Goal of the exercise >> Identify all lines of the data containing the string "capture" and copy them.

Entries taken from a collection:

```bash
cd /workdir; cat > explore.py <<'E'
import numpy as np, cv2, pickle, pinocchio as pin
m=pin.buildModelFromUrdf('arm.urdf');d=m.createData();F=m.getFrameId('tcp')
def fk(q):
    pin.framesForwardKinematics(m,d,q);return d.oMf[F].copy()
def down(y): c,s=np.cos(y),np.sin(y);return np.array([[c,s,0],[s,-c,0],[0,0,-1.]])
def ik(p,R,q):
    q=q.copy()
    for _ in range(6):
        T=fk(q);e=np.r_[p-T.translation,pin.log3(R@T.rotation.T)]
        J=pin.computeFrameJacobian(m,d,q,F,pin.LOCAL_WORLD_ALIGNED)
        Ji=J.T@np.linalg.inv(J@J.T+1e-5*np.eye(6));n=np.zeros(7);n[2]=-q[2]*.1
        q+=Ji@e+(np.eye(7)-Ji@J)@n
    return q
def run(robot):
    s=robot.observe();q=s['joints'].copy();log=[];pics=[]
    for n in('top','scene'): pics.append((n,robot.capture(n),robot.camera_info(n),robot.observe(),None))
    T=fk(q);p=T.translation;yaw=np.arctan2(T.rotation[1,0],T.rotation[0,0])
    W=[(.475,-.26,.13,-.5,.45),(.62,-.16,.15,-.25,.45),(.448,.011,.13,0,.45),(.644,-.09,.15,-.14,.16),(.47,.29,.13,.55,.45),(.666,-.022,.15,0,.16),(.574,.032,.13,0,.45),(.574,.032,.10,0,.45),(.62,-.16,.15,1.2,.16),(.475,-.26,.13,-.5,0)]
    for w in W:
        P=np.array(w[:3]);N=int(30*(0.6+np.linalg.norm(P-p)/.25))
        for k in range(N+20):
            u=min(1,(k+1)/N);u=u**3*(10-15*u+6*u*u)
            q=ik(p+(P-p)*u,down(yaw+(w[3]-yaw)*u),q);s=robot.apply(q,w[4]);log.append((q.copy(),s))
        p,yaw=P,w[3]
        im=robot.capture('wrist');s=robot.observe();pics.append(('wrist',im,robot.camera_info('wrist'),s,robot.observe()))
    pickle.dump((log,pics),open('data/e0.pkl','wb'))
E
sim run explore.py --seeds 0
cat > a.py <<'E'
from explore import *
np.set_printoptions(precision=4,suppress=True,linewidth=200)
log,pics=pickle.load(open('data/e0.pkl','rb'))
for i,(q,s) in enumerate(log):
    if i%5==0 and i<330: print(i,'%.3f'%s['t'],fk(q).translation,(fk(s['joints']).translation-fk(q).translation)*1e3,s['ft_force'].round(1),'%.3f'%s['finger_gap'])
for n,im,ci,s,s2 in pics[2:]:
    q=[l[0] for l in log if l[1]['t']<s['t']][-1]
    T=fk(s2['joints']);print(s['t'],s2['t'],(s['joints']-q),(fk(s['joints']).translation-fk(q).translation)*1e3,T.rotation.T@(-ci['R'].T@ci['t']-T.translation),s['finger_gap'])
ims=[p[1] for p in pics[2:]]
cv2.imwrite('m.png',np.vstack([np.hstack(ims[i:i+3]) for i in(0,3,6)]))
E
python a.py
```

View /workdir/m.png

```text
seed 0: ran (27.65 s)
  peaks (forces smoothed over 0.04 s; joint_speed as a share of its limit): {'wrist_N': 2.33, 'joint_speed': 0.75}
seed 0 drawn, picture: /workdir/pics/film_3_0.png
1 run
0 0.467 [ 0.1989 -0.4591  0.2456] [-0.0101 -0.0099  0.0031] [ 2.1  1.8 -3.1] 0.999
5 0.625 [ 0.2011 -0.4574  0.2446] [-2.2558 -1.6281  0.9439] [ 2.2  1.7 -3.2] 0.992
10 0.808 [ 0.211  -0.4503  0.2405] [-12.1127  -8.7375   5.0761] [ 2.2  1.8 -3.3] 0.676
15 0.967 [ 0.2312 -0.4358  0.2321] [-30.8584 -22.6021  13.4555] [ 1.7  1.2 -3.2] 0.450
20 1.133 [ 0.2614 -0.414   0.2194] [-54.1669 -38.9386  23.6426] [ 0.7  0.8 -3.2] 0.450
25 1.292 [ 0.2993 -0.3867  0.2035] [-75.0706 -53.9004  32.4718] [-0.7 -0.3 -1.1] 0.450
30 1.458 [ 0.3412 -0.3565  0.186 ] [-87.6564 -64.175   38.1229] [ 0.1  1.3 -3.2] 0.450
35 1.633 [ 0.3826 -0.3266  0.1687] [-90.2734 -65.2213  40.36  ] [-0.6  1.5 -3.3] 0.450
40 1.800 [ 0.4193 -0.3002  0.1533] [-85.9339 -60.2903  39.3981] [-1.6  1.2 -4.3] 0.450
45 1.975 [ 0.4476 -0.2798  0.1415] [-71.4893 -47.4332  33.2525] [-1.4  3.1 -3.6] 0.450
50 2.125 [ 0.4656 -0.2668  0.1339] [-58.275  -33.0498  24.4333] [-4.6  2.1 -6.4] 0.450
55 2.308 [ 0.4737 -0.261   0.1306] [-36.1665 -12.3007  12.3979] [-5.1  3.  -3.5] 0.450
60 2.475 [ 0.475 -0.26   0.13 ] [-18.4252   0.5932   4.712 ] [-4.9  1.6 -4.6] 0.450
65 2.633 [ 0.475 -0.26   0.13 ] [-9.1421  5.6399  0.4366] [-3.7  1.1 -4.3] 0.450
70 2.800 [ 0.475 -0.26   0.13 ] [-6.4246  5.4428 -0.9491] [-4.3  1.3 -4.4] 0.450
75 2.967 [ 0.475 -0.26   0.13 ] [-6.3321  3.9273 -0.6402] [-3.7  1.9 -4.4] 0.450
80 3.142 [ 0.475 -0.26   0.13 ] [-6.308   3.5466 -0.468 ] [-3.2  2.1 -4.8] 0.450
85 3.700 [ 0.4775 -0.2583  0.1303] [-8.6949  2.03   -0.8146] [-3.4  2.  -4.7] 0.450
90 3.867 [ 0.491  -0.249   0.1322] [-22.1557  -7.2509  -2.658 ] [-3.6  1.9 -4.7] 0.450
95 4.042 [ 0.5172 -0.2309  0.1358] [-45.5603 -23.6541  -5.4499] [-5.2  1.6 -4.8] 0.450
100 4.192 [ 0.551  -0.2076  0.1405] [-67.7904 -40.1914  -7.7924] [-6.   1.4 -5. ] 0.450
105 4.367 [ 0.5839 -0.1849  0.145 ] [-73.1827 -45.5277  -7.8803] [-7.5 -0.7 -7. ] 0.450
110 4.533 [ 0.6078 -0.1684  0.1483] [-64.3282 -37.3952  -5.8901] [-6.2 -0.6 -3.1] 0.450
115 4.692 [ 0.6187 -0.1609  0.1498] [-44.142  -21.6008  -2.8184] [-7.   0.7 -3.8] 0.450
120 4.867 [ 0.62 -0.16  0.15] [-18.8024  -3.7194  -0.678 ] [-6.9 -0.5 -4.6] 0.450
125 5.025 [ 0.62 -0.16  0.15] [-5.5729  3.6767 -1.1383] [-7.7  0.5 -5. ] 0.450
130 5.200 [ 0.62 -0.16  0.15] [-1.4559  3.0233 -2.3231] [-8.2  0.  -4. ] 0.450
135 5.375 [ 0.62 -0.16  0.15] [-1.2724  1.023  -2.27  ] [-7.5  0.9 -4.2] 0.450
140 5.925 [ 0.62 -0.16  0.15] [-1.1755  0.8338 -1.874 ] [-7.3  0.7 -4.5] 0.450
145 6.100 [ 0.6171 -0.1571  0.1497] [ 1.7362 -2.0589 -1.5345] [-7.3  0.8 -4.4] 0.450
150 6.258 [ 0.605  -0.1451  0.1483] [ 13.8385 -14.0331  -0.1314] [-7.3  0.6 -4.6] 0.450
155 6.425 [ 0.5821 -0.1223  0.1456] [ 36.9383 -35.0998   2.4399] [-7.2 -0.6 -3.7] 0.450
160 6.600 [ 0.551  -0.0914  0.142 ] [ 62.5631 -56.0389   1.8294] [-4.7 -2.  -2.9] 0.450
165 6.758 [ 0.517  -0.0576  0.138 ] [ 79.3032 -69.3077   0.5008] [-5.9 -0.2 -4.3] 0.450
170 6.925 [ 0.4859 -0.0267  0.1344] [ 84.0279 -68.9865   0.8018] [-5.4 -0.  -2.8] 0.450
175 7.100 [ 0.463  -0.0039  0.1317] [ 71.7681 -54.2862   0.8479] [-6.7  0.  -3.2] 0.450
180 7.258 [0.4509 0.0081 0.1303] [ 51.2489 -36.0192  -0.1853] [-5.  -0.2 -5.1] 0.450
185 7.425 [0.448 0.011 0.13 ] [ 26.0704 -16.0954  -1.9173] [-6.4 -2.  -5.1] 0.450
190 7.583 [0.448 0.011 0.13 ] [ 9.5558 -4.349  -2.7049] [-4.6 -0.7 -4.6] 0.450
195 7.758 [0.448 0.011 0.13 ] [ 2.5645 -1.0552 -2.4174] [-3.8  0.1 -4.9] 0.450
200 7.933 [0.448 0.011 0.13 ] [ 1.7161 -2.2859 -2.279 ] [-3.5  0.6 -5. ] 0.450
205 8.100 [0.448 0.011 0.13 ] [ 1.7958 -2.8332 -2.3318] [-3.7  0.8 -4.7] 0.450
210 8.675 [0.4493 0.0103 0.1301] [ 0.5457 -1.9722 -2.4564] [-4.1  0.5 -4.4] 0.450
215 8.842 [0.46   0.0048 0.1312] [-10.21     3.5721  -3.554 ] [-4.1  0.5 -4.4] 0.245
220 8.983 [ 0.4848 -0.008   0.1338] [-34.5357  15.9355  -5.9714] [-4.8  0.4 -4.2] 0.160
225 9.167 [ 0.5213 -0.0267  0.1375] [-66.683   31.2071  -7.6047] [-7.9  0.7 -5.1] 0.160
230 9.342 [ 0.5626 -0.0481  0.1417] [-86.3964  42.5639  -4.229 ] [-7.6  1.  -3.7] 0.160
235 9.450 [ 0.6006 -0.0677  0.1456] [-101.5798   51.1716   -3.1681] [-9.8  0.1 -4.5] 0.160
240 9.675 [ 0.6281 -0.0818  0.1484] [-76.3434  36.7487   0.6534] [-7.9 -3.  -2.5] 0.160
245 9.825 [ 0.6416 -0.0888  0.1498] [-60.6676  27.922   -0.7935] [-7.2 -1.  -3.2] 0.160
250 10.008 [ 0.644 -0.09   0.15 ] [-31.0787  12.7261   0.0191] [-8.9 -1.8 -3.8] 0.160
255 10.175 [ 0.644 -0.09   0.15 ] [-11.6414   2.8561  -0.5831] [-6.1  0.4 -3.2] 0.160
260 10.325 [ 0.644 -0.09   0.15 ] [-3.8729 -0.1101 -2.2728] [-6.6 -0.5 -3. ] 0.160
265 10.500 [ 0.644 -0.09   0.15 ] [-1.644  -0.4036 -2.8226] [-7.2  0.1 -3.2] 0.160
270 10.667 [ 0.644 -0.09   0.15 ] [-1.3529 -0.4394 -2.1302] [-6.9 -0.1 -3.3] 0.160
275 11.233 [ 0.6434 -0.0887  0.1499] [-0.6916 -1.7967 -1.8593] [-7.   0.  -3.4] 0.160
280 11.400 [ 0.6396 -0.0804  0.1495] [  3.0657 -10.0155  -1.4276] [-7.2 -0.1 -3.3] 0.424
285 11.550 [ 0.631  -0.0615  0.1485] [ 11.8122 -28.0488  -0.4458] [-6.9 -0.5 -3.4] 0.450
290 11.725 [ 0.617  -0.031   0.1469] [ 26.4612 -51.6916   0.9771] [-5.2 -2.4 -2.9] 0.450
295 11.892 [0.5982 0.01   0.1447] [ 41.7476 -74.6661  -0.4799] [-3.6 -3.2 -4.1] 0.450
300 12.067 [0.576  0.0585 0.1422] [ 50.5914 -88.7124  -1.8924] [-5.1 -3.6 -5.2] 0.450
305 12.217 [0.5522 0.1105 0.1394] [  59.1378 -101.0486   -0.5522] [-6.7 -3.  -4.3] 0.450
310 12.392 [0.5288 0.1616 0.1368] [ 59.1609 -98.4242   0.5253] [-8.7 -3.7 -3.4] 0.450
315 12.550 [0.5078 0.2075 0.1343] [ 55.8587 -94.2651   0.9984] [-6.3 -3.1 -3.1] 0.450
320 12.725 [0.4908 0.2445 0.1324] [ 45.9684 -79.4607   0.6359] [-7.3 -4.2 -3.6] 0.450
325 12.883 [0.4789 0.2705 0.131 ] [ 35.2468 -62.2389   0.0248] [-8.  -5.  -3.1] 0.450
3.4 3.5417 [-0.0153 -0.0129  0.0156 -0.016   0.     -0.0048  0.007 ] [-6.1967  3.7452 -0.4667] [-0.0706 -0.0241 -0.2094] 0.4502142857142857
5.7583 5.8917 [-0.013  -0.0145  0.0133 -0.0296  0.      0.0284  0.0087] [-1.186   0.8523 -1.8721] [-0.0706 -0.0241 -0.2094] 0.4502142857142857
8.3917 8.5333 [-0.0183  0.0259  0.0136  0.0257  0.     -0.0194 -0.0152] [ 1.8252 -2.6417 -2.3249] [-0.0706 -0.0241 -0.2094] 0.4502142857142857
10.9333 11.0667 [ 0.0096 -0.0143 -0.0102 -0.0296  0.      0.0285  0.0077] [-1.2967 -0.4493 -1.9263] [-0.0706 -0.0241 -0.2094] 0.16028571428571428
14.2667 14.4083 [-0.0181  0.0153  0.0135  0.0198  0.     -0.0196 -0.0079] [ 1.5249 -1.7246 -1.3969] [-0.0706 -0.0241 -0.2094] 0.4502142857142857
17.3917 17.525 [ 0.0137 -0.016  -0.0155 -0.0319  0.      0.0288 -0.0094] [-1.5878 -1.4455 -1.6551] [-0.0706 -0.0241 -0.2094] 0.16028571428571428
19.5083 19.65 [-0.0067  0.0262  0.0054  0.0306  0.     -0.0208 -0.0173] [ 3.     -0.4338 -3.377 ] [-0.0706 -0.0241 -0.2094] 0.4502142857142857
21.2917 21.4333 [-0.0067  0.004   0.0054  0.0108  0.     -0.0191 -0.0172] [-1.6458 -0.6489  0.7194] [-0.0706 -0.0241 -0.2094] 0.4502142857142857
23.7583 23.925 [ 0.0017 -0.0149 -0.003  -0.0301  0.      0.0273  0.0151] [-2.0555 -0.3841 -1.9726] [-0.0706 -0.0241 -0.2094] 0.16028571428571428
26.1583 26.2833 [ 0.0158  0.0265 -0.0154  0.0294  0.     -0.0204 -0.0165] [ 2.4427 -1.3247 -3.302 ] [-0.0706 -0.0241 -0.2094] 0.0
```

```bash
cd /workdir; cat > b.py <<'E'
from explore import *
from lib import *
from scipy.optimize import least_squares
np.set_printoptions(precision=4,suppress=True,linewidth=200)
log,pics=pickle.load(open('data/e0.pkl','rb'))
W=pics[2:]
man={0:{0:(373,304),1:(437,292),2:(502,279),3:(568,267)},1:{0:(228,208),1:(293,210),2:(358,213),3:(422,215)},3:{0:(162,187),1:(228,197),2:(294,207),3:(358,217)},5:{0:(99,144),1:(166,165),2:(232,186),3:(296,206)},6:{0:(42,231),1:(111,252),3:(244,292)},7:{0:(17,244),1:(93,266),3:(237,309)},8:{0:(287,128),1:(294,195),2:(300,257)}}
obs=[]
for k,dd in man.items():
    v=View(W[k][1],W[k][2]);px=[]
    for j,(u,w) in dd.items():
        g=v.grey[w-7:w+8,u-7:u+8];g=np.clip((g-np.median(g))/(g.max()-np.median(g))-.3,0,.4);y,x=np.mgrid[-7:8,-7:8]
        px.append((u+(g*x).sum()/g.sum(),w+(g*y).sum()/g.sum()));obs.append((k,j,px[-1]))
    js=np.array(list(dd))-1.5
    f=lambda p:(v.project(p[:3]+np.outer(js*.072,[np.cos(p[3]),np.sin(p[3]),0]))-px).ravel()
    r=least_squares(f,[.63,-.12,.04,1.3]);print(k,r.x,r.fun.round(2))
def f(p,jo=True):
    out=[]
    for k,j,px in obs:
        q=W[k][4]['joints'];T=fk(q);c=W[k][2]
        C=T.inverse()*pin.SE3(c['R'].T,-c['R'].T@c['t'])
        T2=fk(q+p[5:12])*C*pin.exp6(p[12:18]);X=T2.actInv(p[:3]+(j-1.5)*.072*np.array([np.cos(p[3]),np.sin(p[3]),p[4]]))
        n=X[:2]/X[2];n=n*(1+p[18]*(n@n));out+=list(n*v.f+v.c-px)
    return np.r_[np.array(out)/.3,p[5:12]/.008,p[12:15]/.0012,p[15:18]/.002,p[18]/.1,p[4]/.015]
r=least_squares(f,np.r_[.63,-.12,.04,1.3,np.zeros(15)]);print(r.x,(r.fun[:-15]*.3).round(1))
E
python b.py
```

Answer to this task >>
    for n in('top','scene'): pics.append((n,robot.capture(n),robot.camera_info(n),robot.observe(),None))
        im=robot.capture('wrist');s=robot.observe();pics.append(('wrist',im,robot.camera_info('wrist'),s,robot.observe()))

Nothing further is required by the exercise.